Jesus, this was the last thing I wanted to deal with. What I really wanted to do was call Emily out for being a bitch to Leslie and warning her off me, but I knew if I said anything, it would drive her toward vengeance. And I knew Leslie would be pissed if I hit the redhead with my car or something, no matter how much of a bitch she’d been.
“Emily,” I said easily, pulling my helmet off.
She smiled, relieved. She hadn’t known how I’d react, after all. “I haven’t seen you in a while.” She approached me and attempted to touch my sweaty face, but I grabbed her wrist. Not painfully—I wasn’t a dick—but hard enough to make my disapproval clear.
“Emily, no.”
“What? Why?” she blushed, embarrassed.
“Emily, we’ve never fucked. I don’t know why you act like you have some claim to me.”
Her soft blush turned to an angry maroon. “I thought you liked me. You did, until she got in your head and fucked around in there. Seriously, Mace, what do you see in her?”
I shook my head. “Don’t call me Mace. And don’t ever touch me again. I mean it, Emily. You won’t like what happens.”
Only one person got to call me that from now on.
A person who was making her way down the stands, her own cheeks a pretty pink.

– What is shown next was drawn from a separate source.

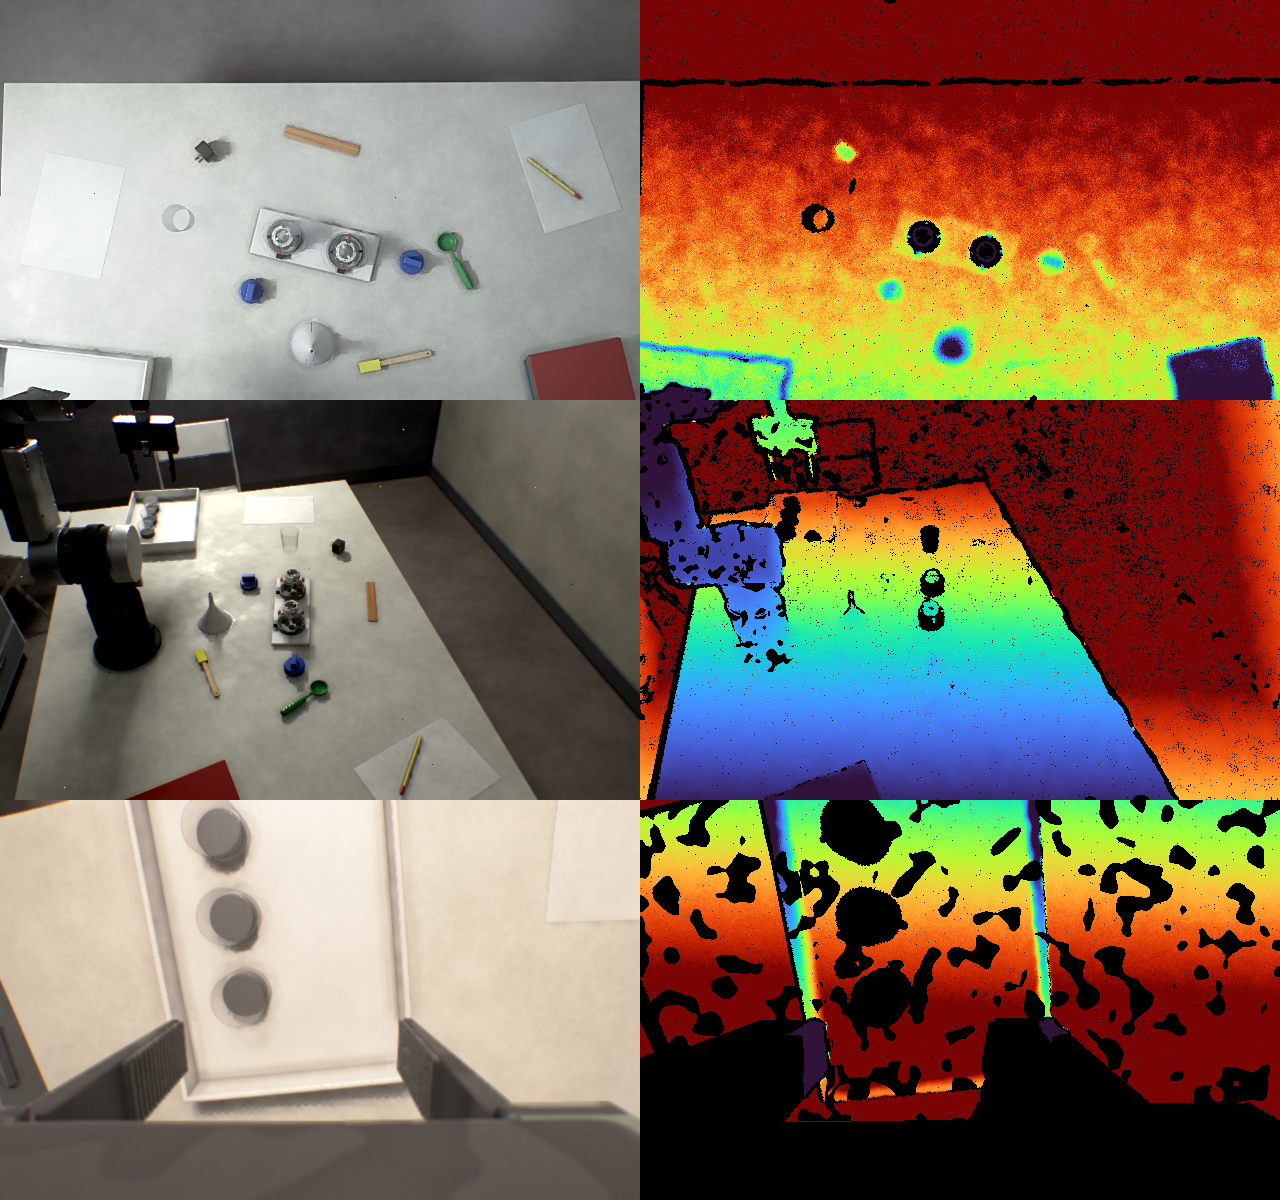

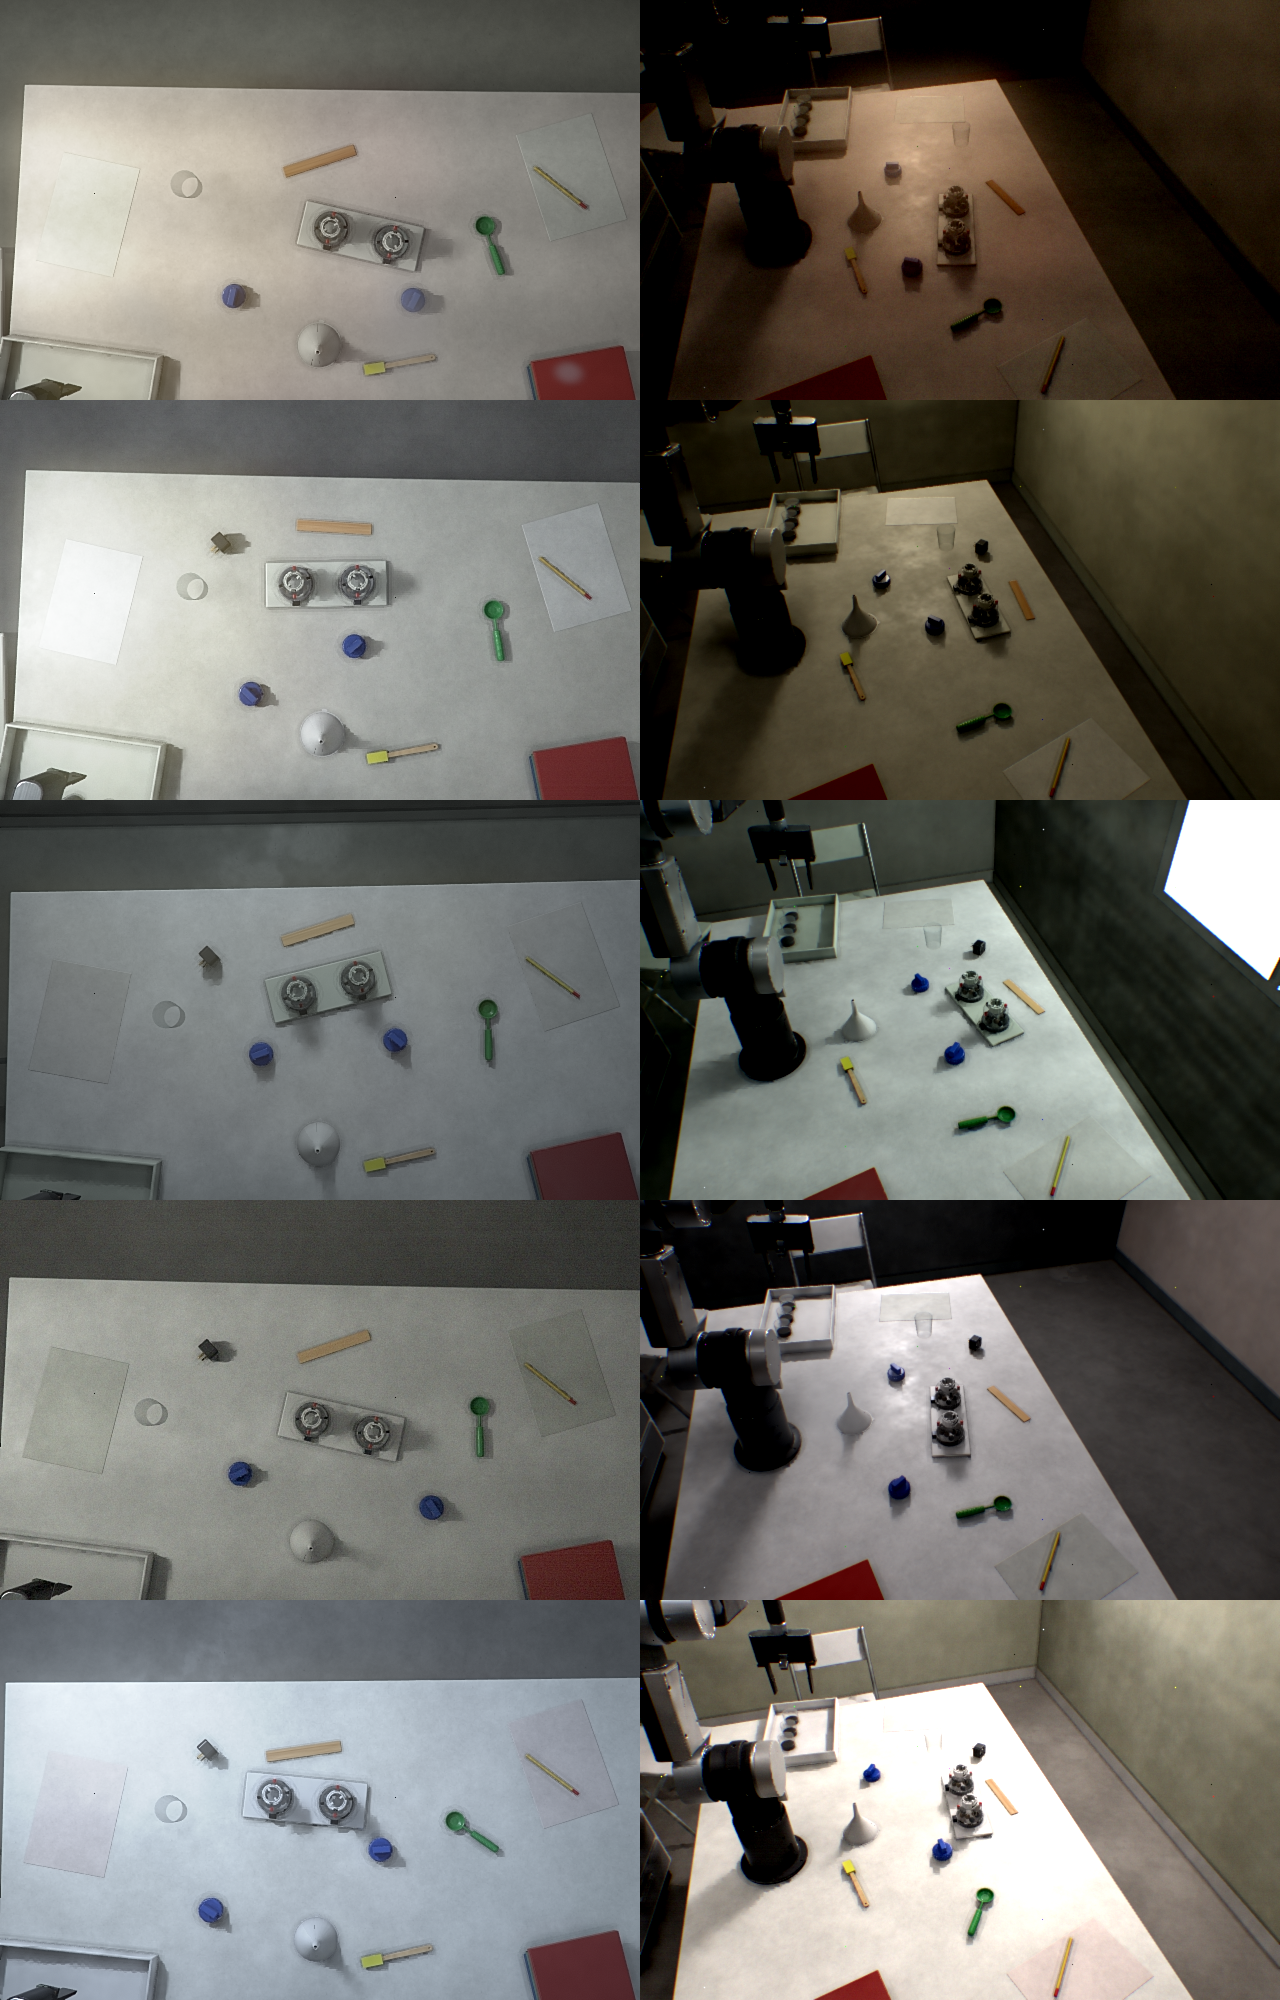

I dropped Emily’s wrist, standing up straight but not defending myself. This would be a test. Would Leslie trust me? Would she believe I hadn’t been hitting on Emily? Would she defend her territory—me—or would she run away again?
Be brave, butterfly, I thought.
Lucy stood at Leslie’s side, her eyes narrowed on Emily. I was glad to see that Leslie had a real friend. She deserved all the friends. She deserved the whole world, and I would give it to her—she just had to ask.
And to trust me.
C’mon, butterfly.
“Emily,” she said calmly. “I know we’re never going to be friends, but I’m happy to try to get along if you are. But that means you need to stop harassing my…harassing Mason.”
Emily turned bright red.
I, on the other hand, was disappointed. Had Leslie been about to call me her boyfriend? Or admit publicly I was her stepbrother, even though it was pretty clear to everyone on campus we were so much more? I’d take either, but I wouldn’t accept this shying away from the truth of us.
I caught Leslie’s gaze. Held out my hand. She stared at it.
And as she considered, Emily made the decision for us. For her.
“Who are you calling a harasser, brotherfucker?” she said, the word echoing through the stadium.